The company had the highest score out of seven applicants for the 300 square foot kiosk space. It was one of two concession areas the airport had set aside for small businesses — the other being in SFO's Terminal 3 — with gross revenues below $7.5 million per year for each of the past three years.

"It just seemed like a really good opportunity," Herbert said about opening at the airport. "We have been approached numerous times by people wanting us to license our name for a location at the airport. Finally we thought, 'Why don't we go for it ourselves?'"

The airport location will be more of a grab-and-go concept, but there will be counter seating for customers who have time before their flight to sit down and eat. The cafe will offer hot and cold coffee and tea drinks, organic smoothies and juices, and foods like breakfast bagels, made-to-order paninis, and pre-made cold sandwiches and salads.

The coffee will be brewed from their own beans under the label Park Coffee Roasters. Over the last month the women have rolled out their in-house coffee brand to all four of their cafes.

They also operate Precita Park Cafe at the bottom of Bernal Heights in San Francisco and the Paradise Park Cafe in North Oakland, which opened in 2017. Their expansion to the airport comes amid a drop-off in airline travel due to the coronavirus outbreak.

Herbert expressed optimism that by the time they open later this year, health officials will have a better handle on the global pandemic. She told the B.A.R. that the existing cafes have not seen a downturn in business due to the health crisis.

"We operate more neighborhood cafes and as such they are really weather dependent. Whenever it is cold and rainy we are not very busy," she said, "So it is really hard to tell. It is too early to tell what the impact would be."

For more information about the Park Cafe Group, visit http://www.doloresparkcafe.com/.

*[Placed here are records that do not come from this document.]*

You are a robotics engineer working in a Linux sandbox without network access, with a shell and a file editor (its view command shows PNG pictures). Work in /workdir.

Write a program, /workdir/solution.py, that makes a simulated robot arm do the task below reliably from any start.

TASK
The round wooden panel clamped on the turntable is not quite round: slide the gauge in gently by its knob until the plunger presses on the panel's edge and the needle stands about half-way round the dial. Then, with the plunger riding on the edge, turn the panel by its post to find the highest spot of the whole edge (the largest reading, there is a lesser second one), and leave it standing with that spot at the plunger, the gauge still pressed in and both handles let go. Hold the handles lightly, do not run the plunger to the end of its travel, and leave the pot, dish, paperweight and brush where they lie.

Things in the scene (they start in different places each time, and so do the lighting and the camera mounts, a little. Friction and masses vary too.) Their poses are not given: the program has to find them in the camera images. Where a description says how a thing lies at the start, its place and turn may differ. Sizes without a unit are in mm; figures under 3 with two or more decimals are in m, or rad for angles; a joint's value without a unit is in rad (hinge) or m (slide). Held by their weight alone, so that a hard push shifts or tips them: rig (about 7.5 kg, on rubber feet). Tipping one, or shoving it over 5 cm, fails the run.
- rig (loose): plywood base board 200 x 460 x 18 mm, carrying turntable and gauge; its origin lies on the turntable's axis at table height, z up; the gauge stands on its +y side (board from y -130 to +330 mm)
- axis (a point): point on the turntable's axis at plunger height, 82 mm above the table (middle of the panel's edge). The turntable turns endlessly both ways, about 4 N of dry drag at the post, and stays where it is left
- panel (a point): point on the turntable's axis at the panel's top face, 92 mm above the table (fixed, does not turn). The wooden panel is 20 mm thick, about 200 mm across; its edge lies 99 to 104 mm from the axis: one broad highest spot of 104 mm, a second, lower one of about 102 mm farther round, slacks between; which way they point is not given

Coronavirus upends LGBT conferences

The outbreak of the coronavirus is upending a number of LGBT conferences related to various industries.

The annual Lesbians Who Tech conference announced March 3 it was postponing its 2020 summit in the Castro to early August due to the coronavirus outbreak. Previously held in the winter months, the summit organizers had already pushed back the yearly gathering to April of this year.

In an email announcing the decision the summit's founder Leanne Pittsford noted that "after many discussions with local health officials, our partners, our venues, and our community, we have decided to postpone our San Francisco Summit to a later date."

It is now expected to take place August 6-8 with a potential pre-summit day on August 5. But those dates could change depending on permitting issues with the city and other factors; for more information, visit https://lesbianswhotech.org/sanfrancisco2020/

And after insisting last month that the 37th IGLTA Global Convention would take place May 6-9 in Milan, organizers of the International LGBTQ+ Travel Association get-together announced March 9 they were postponing it until this September or October.

They were forced to do so when Italian officials effectively shut down the country to outside travelers and placed their citizens on mandatory quarantine in order to stop the spread of the coronavirus.

"We believe firmly in the resilience of travel and want to be part of the industry's recovery when COVID-19 has been contained with confidence," stated IGLTA's board of directors in announcing the postponement.